Elucidating the role of a Rho GTPase-activating protein, DLC1, in melanoma development

Abstract

Aim: (1).To examine the effects of DLC1 overexpression on melanoma markers expression. (2).To investigate the role of DLC1 in melanoma growth; (3).To investigate the role of DLC1 in melanoma metastasis.

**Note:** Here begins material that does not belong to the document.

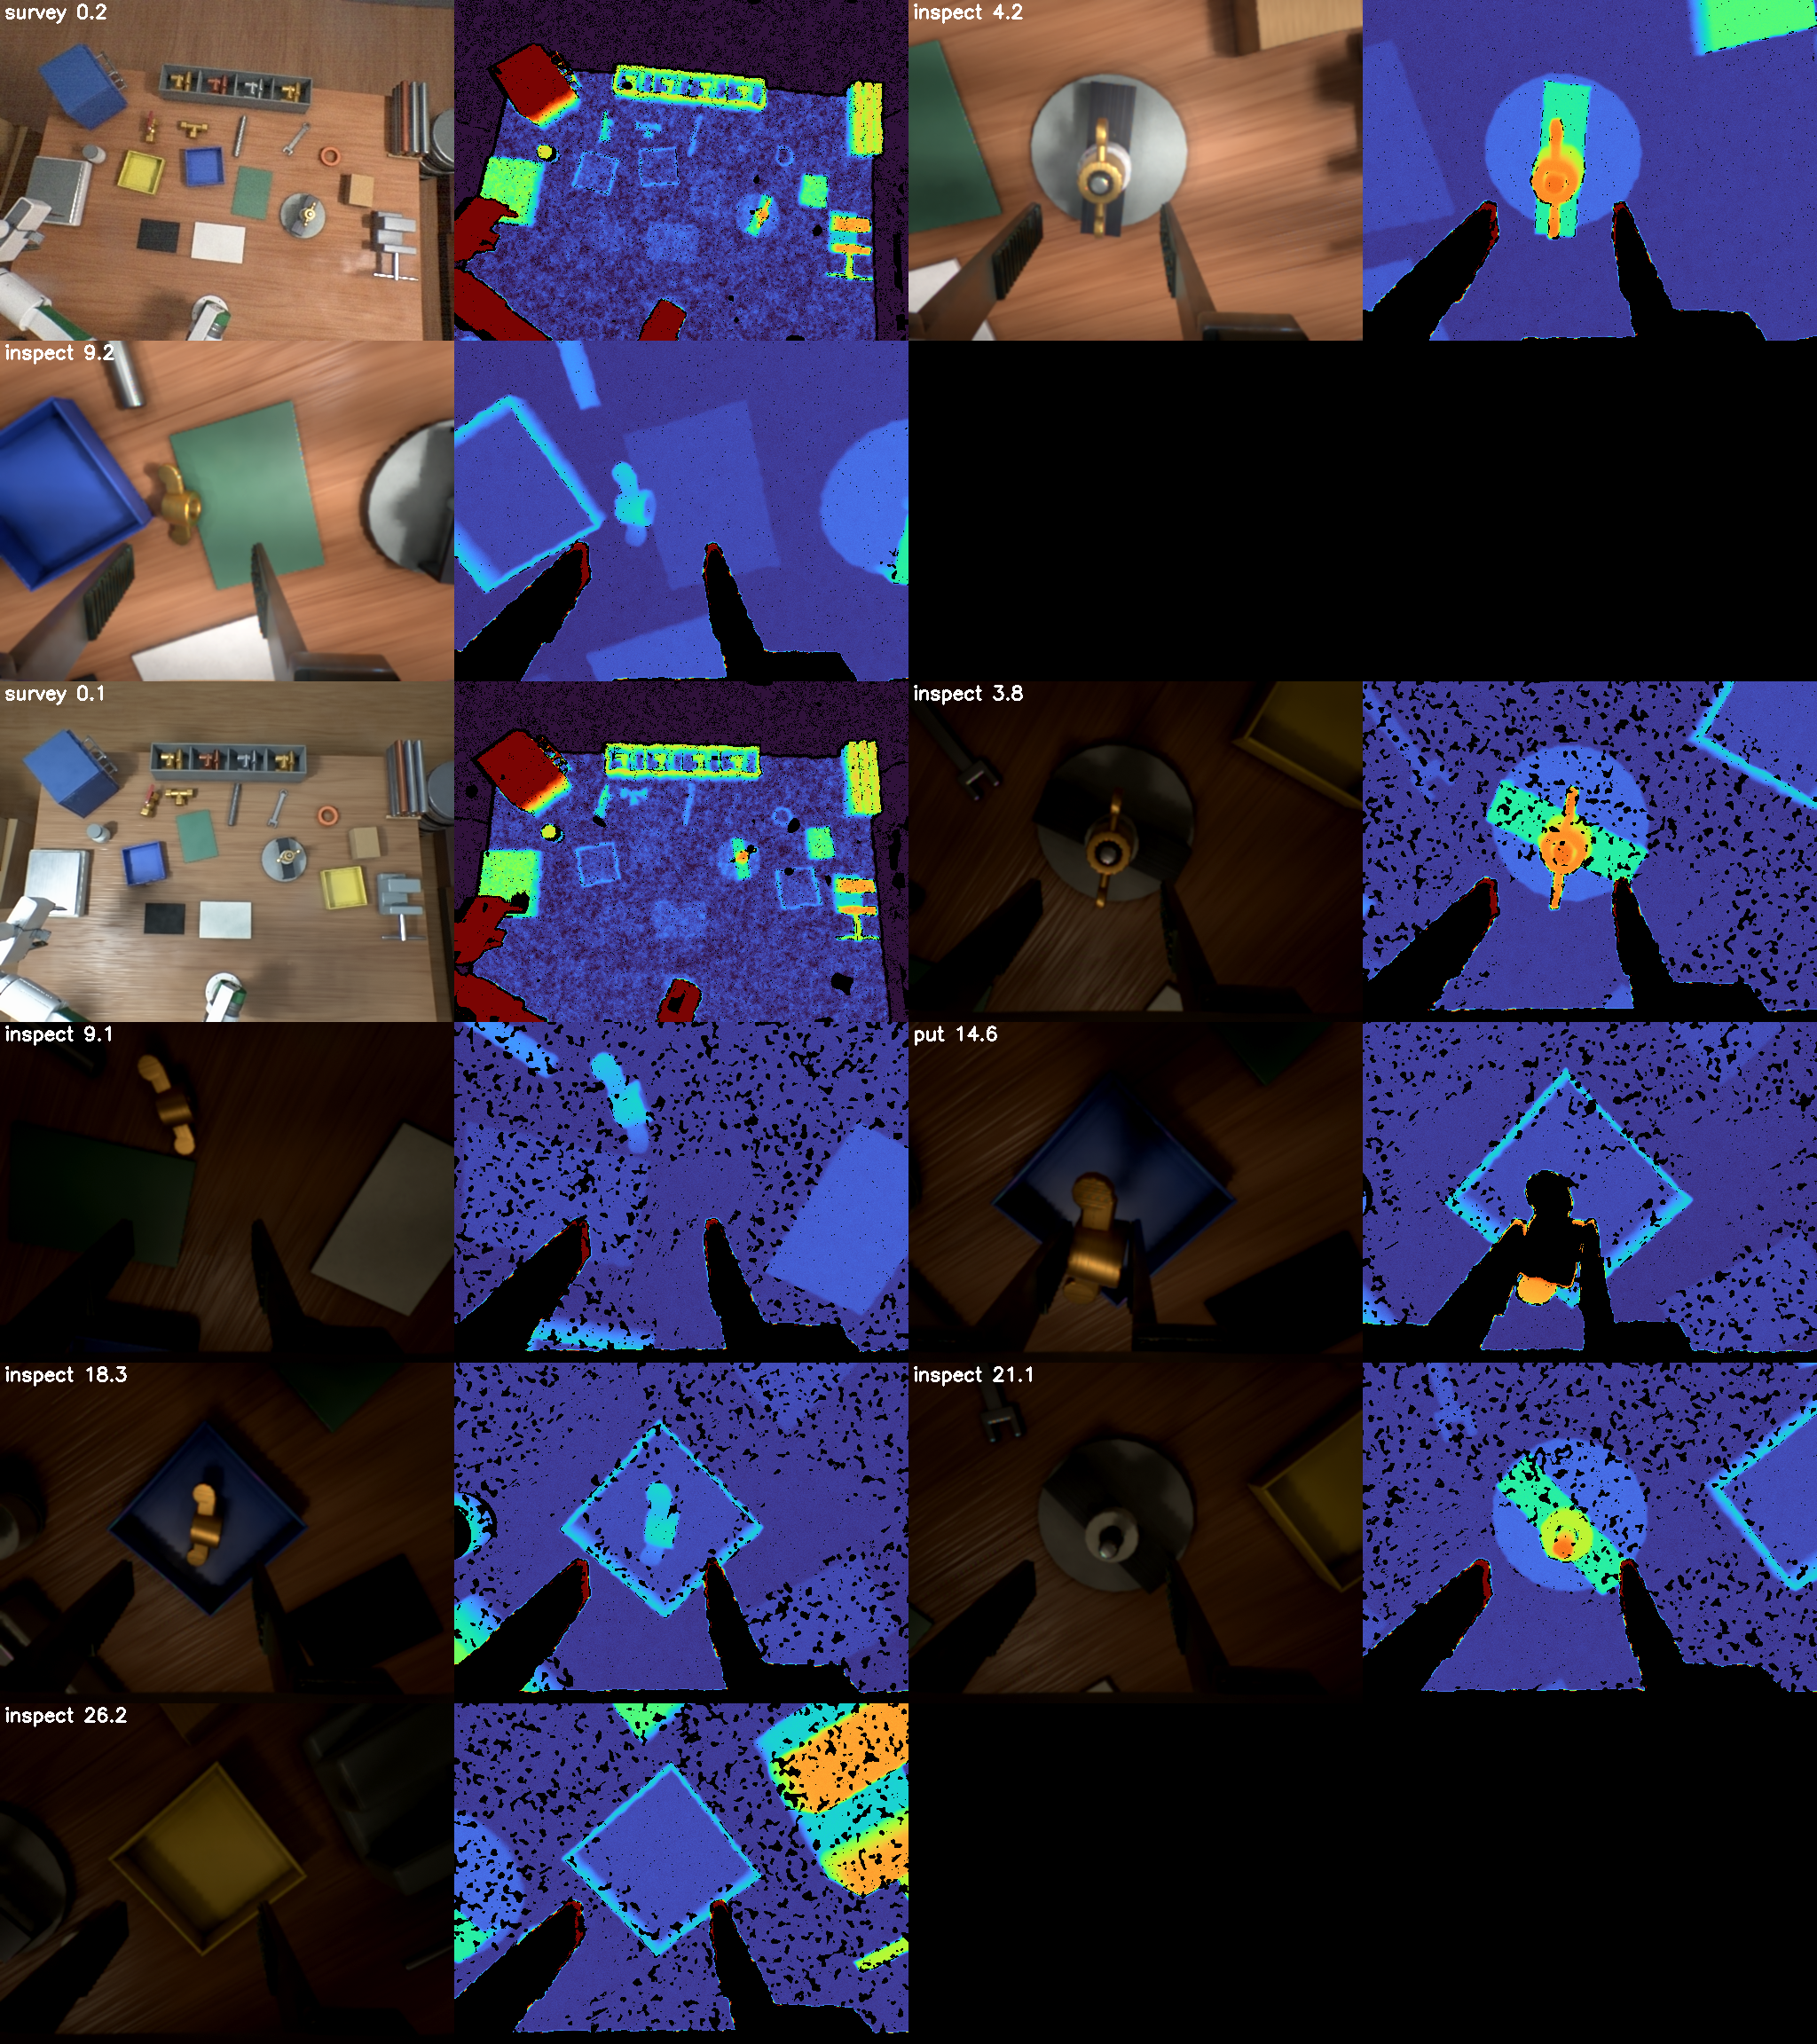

Methods: Transduction of A375 melanoma cell line with lentivirus carrying the wildtype DLC1 or the Rho-GAP mutant version of DLC1-K714E. The A375 cell transduced with lentivirus without carrying any gene as negative control. After 72 hours post-transduction, I examined the effects of overexpression of DLC1 or its Rho-GAP mutant on expression levels of markers characteristic of melanoma and epithelial-mesenchymal transition by real-time qPCR and Western blot. Colony forming assay test was conducted to assess the viability of A375 cells in different treatment groups. Wound healing test was conducted to detect the migration capacity of the A375 cells after over-expressing wildtype DLC1 or mutant DLC1-K714E.

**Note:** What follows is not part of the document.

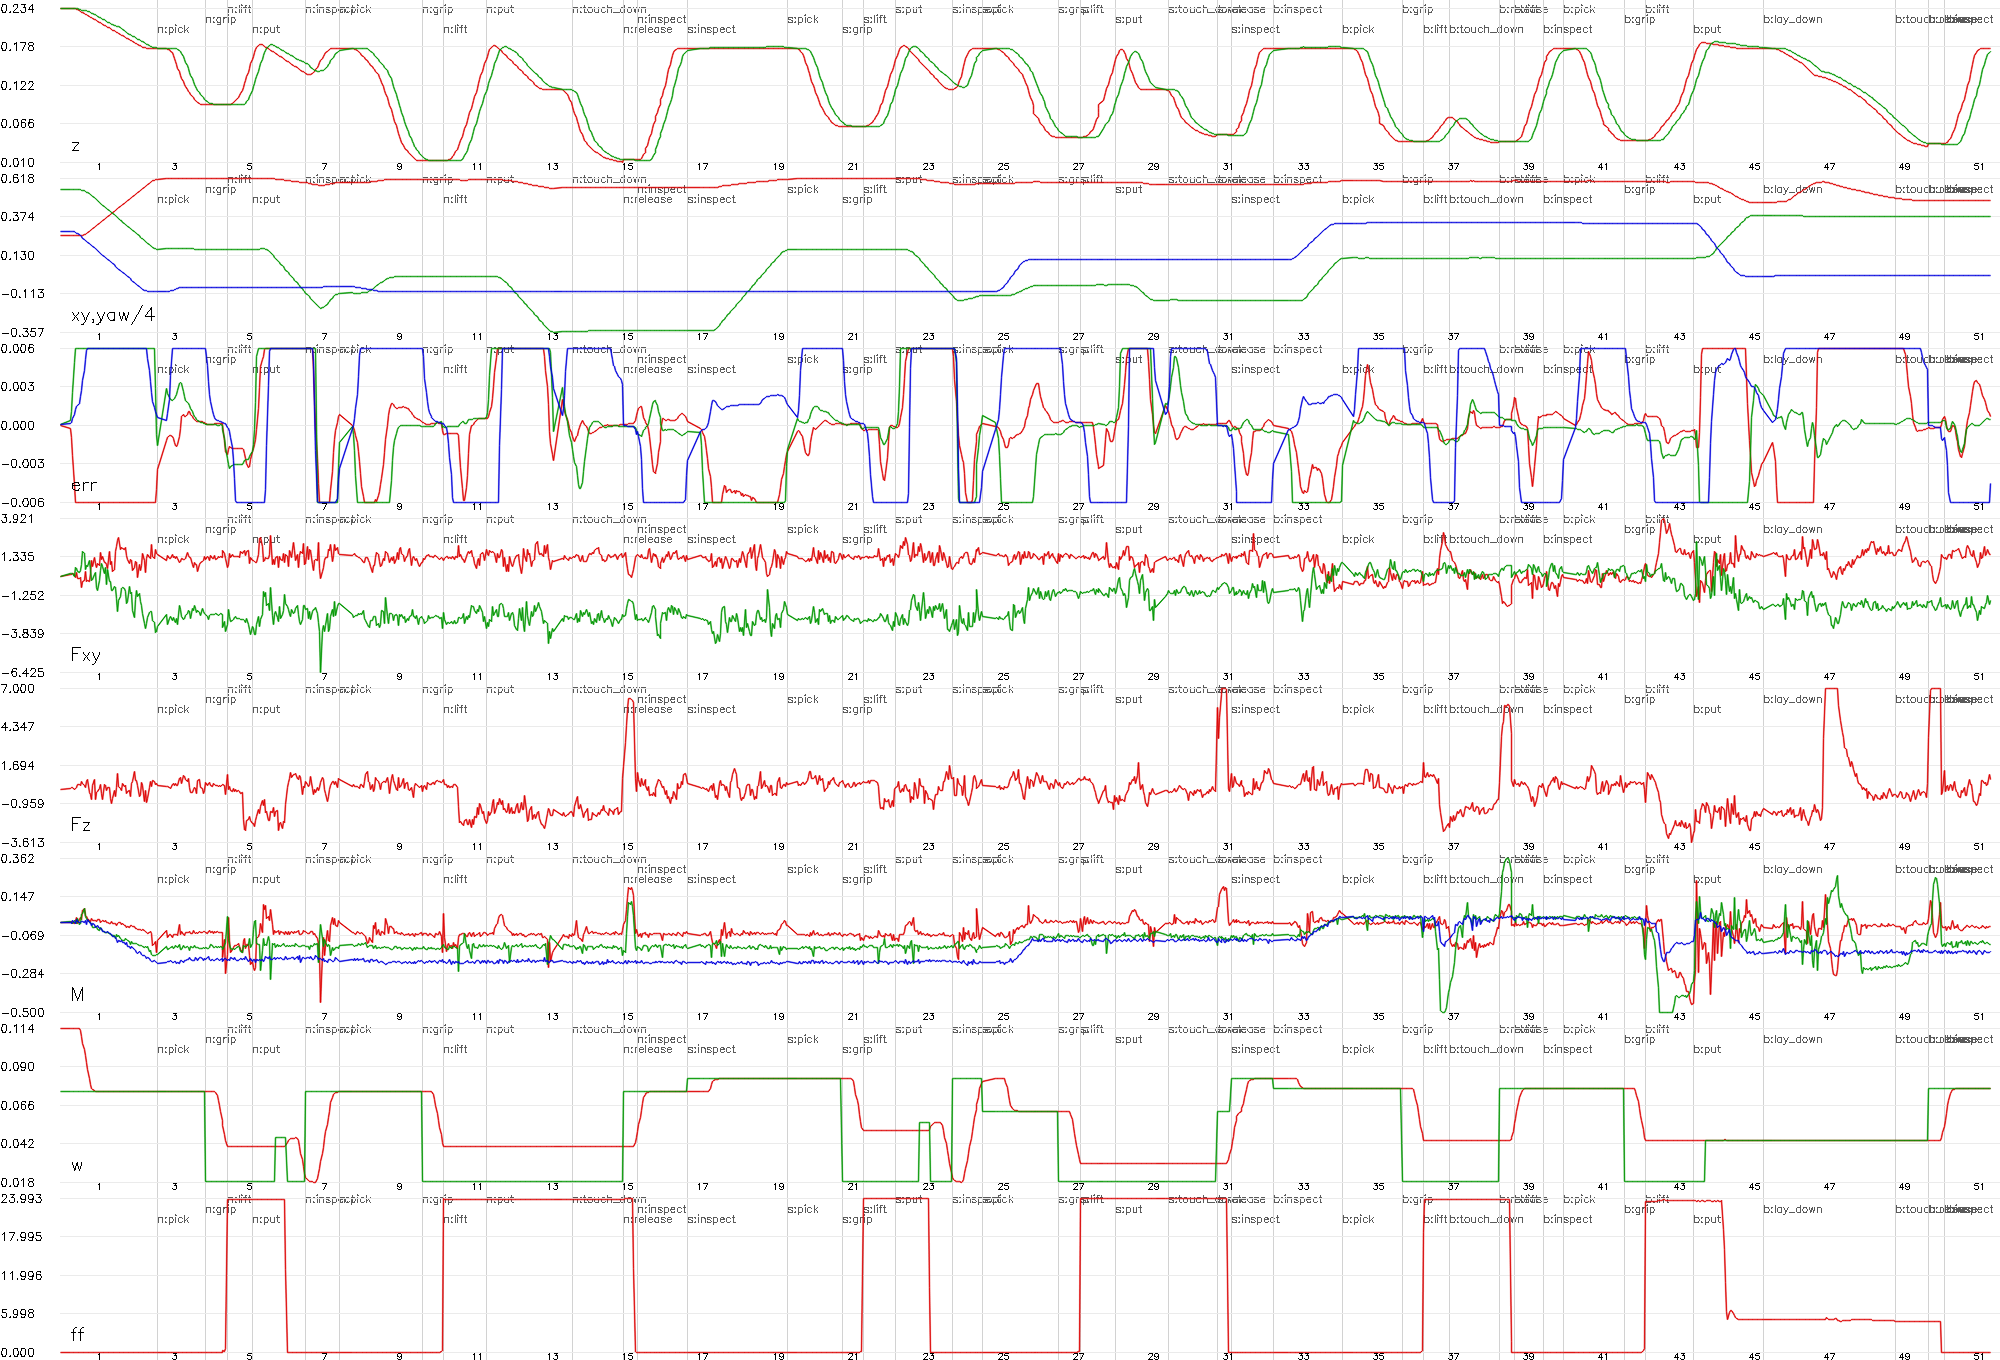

Results: Real-time qPCR results showed that higher E-Cadherin expression was detected in the mutant DLC1-K714E than in the control. But there’s no similar phenomenon in the wildtype DLC1 group. In addition, level of SNAIL2 was increased in wildtype DLC1 overexpression, than the control group, whereas there’s no obvious change in the mutant DLC1-K714E group. Western blot did not show any change in both groups. Results of Colony forming assay showed that A375 cells infected by lentivirus carrying DLC1-K714E exhibited resulted in an increase in cell death compared with the control and wildtype DLC1. Wound healing assay did not observe any obvious change between the treatments.

Conclusions: (1). Overexpression of Rho-GAP point mutant of DLC1 resulted in apoptosis of melanoma cell; (2). DLC1 does not seem to play a role in melanoma metastasis; (3) Elevation of DLC1 and E-cadherin expressions in melanoma cells occurred at the mRNA levels.